Mais voilà que le décret d’application de la loi vient jeter le trouble sur son interprétation. Publié il y a quelques jours au Journal Officiel, il prévoit qu’une personne mise en examen peut être renvoyée devant le juge du fond qui statuera sur sa responsabilité pénale « lorsque le trouble mental ne résulte pas d’une intoxication volontaire de la personne constitutive de ces nouvelles infractions, mais qu’il résulte, par exemple, de l’arrêt par celle-ci d’un traitement médical ».

« Ce décret laisse entendre que les maladies mentales aboutissent à des comportements criminogènes »

Un cas de figure qui n’est pas inscrit dans le décret en tant que tel mais dans sa notice. Si elle n’a pas de portée normative, cette notice sert de référence aux juges en cas de difficultés d’interprétation d’une loi.

« Le cas d’un arrêt de traitement avait été aussi écarté par le Conseil d’Etat dans son avis sur le projet de loi. En l’ajoutant, ce décret laisse entendre que les maladies mentales aboutissent à des comportements criminogènes. Alors que ce sont plusieurs paramètres très difficiles à dissocier les uns des autres. Par exemple, les personnes atteintes de schizophrénie sont plus amenées à fumer du cannabis », insiste Dr. Manuel Orsat.

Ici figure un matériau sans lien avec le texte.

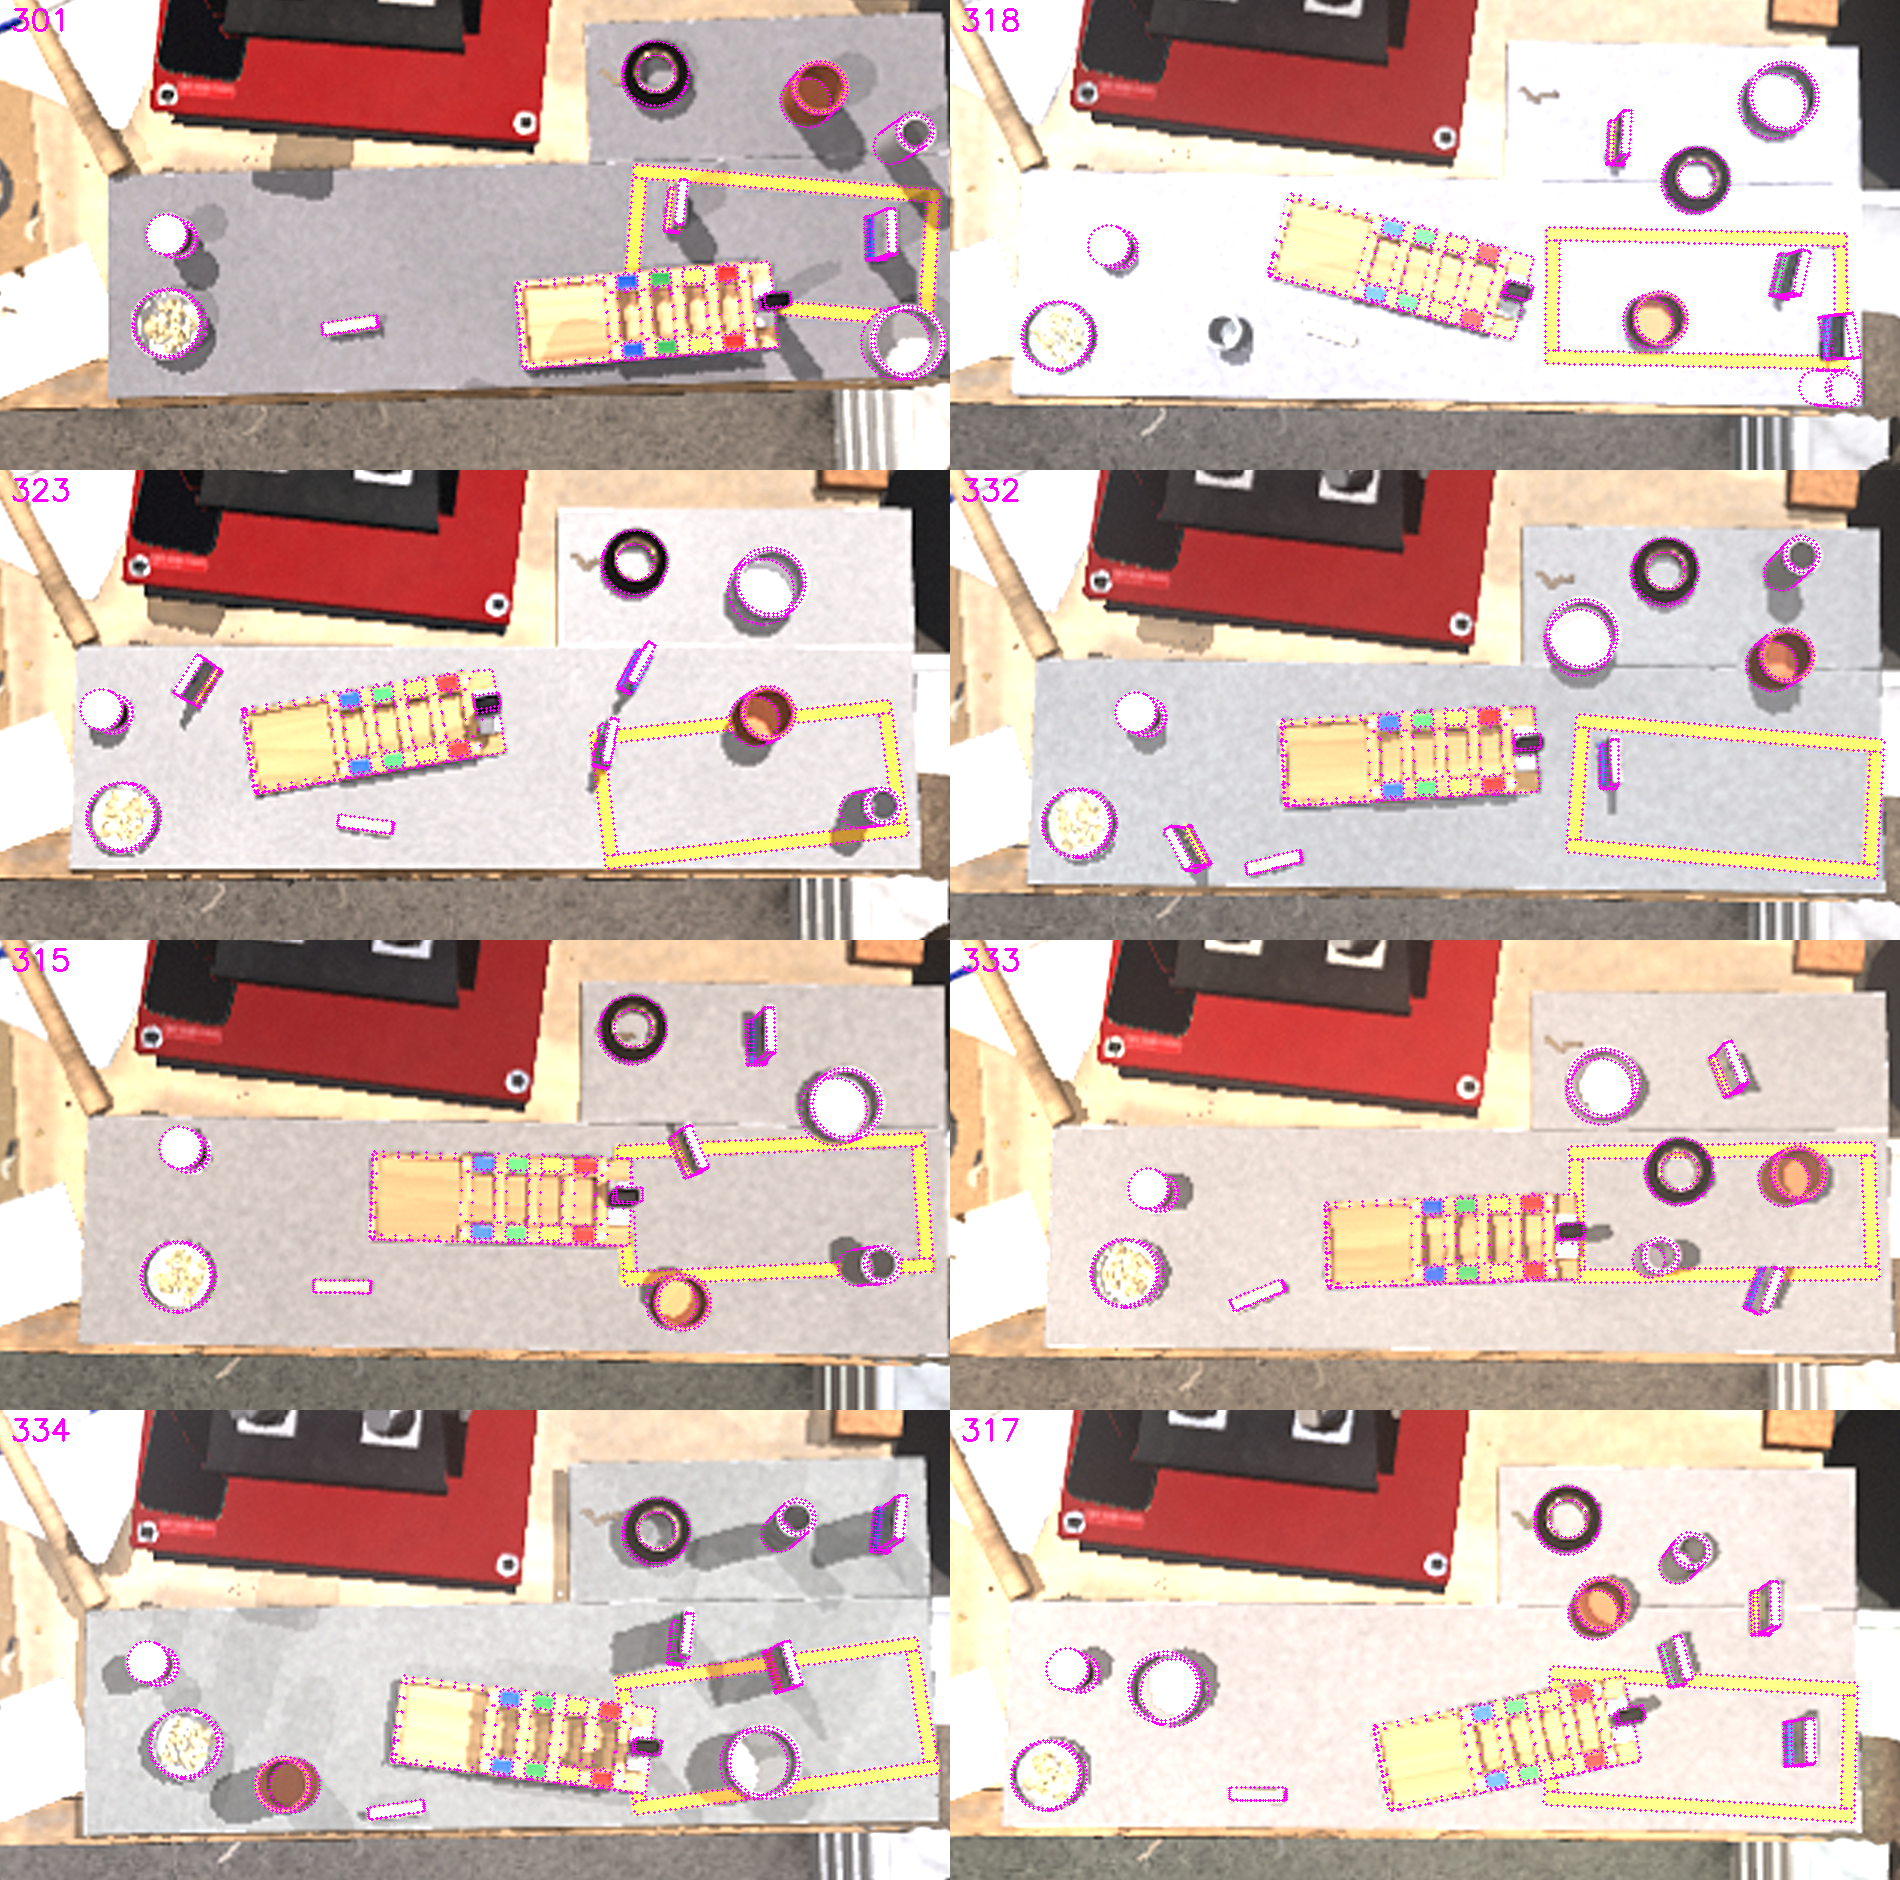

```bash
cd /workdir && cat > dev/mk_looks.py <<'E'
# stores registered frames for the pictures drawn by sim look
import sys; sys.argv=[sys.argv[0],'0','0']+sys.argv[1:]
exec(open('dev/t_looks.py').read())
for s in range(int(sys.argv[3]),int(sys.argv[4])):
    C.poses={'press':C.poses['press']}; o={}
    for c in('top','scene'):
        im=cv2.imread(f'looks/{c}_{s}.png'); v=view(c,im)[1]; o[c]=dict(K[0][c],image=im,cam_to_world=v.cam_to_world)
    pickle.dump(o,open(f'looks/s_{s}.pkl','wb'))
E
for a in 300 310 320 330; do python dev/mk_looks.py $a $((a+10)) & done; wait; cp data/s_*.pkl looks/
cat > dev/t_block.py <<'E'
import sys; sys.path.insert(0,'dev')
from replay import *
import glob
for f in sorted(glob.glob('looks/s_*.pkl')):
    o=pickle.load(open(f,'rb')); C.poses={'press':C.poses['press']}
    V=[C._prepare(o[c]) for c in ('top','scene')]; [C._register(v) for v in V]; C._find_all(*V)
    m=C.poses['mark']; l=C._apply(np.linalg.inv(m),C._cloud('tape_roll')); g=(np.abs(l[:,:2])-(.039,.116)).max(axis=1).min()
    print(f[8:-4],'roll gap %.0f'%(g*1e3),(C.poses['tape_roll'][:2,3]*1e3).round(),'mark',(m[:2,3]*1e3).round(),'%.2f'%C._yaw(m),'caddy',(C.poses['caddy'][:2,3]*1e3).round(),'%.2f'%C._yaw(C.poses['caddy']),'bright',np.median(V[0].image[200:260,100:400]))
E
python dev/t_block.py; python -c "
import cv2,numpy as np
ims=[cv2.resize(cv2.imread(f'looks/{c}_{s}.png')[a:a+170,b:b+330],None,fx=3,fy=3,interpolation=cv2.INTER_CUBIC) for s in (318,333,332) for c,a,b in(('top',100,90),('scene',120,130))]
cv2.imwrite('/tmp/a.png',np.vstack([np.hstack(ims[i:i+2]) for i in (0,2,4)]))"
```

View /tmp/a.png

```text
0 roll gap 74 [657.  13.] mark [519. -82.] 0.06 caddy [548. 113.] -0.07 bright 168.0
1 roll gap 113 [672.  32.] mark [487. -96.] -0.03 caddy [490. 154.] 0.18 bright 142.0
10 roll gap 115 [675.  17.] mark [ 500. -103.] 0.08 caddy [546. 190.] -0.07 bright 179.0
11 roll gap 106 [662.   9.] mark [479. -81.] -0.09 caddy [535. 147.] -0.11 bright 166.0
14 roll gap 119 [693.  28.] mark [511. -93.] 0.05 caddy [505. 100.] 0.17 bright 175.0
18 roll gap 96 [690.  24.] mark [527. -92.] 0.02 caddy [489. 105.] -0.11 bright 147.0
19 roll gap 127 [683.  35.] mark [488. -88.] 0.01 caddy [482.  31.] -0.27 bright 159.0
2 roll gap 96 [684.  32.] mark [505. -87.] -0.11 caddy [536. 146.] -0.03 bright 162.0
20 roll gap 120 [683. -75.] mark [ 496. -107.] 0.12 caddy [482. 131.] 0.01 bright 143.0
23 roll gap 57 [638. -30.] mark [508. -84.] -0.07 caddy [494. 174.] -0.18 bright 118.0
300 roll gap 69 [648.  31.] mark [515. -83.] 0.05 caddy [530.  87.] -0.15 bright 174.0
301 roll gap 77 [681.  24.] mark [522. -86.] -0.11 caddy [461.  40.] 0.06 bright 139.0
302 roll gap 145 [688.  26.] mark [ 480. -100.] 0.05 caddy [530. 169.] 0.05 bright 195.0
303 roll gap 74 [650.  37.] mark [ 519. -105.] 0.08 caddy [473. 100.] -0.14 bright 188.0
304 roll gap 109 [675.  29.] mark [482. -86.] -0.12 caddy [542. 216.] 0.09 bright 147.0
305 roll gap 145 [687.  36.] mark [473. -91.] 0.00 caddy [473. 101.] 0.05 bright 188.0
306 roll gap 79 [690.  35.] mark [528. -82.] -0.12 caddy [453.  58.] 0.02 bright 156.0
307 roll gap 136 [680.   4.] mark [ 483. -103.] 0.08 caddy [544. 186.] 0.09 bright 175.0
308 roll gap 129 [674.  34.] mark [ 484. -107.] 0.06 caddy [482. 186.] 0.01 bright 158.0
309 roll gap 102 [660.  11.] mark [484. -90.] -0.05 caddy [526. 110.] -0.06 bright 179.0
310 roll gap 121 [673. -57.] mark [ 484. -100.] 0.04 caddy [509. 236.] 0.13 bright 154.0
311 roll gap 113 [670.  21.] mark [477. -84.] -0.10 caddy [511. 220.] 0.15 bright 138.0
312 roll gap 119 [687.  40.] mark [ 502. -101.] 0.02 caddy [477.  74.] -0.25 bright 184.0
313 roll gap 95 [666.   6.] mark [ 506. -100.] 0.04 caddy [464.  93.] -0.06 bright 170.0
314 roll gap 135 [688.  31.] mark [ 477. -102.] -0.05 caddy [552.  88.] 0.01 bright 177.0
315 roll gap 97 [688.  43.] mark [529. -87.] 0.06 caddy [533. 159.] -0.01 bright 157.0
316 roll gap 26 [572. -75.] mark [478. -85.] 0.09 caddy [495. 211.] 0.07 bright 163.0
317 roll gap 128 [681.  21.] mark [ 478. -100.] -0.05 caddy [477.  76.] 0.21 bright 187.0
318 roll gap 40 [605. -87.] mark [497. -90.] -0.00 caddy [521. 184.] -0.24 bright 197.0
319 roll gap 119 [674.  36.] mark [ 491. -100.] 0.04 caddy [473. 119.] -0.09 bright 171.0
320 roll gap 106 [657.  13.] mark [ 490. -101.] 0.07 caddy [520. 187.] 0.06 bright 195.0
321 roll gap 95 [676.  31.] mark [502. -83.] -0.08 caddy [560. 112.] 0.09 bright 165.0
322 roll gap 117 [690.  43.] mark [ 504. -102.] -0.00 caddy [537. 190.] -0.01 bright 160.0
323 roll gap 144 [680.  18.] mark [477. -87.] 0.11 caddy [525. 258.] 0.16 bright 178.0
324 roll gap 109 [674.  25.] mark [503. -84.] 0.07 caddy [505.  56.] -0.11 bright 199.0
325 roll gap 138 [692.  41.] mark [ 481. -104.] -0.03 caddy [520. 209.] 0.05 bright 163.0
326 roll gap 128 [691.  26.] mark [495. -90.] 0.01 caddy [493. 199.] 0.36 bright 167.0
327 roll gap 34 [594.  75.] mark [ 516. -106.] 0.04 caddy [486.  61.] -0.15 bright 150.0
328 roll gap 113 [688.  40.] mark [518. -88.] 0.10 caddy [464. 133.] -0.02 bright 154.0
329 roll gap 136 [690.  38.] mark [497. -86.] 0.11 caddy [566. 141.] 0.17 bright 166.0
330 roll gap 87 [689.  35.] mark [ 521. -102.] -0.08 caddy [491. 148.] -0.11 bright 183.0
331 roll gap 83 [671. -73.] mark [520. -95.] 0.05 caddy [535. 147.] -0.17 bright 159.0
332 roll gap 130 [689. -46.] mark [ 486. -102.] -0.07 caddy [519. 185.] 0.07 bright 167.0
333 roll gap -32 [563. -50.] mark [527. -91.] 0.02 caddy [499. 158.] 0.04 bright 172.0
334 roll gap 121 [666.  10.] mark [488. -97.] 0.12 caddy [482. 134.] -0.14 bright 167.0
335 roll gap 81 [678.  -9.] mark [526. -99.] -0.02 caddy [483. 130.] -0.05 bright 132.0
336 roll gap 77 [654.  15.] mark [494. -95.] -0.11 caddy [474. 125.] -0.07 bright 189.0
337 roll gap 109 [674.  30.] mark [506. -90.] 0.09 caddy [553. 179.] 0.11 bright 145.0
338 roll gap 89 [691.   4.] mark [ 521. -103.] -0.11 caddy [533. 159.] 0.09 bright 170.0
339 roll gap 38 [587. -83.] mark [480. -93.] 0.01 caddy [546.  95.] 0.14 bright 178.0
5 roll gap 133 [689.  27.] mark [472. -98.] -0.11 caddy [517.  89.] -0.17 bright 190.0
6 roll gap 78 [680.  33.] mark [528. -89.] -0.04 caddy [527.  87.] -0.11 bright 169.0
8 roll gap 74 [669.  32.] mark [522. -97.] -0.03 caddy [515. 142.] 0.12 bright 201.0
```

Dans ses  travaux la commission des lois du Sénat avait estimé également que « la notion de fait fautif ne couvrait pas tous les cas, « notamment d’interruption de traitement psychiatrique (hors cas d’injonction de soins) ».

« Garder cette disposition revient à accepter de punir les patients parce qu’ils sont malades ».

Dans un communiqué commun, le monde de la psychiatrie s’est fortement ému de la portée de cet ajout « qui ne tient pas compte du fait que les patients n’ont pas toujours conscience de leurs troubles […] L’arrêt du traitement n’intervient pas alors suite à l’exercice de la libre volonté du patient. Garder cette disposition revient à accepter de punir les patients parce qu’ils sont malades ».

« On ne juge pas les fous mais dans certaines circonstances on va aller jusqu’au procès pour voir si on peut les punir de quelque chose », résume à publicsenat.fr, Dr. Laurent Layet président de la Compagnie nationale des experts psychiatres près les cours d’appel (CNEPCA). Avant d’ajouter : « On est en train de créer beaucoup de complexité. Je rappelle que des cas d’irresponsabilité en phase d’instruction pour des faits criminels, il y en a 200 par an, c’est anecdotique à l’échelle pénale. Il va falloir faire de l’archéologie psychiatrique pour savoir si l’arrêt du traitement était volontaire ».

Bien consciente de l’émoi qu’a suscité cette notice, la Chancellerie a promis une circulaire afin de clarifier l’interprétation de la loi. « Quand la loi est floue, le décret inapproprié, on peut avoir des doutes sur la circulaire », commente Manuel Orsat.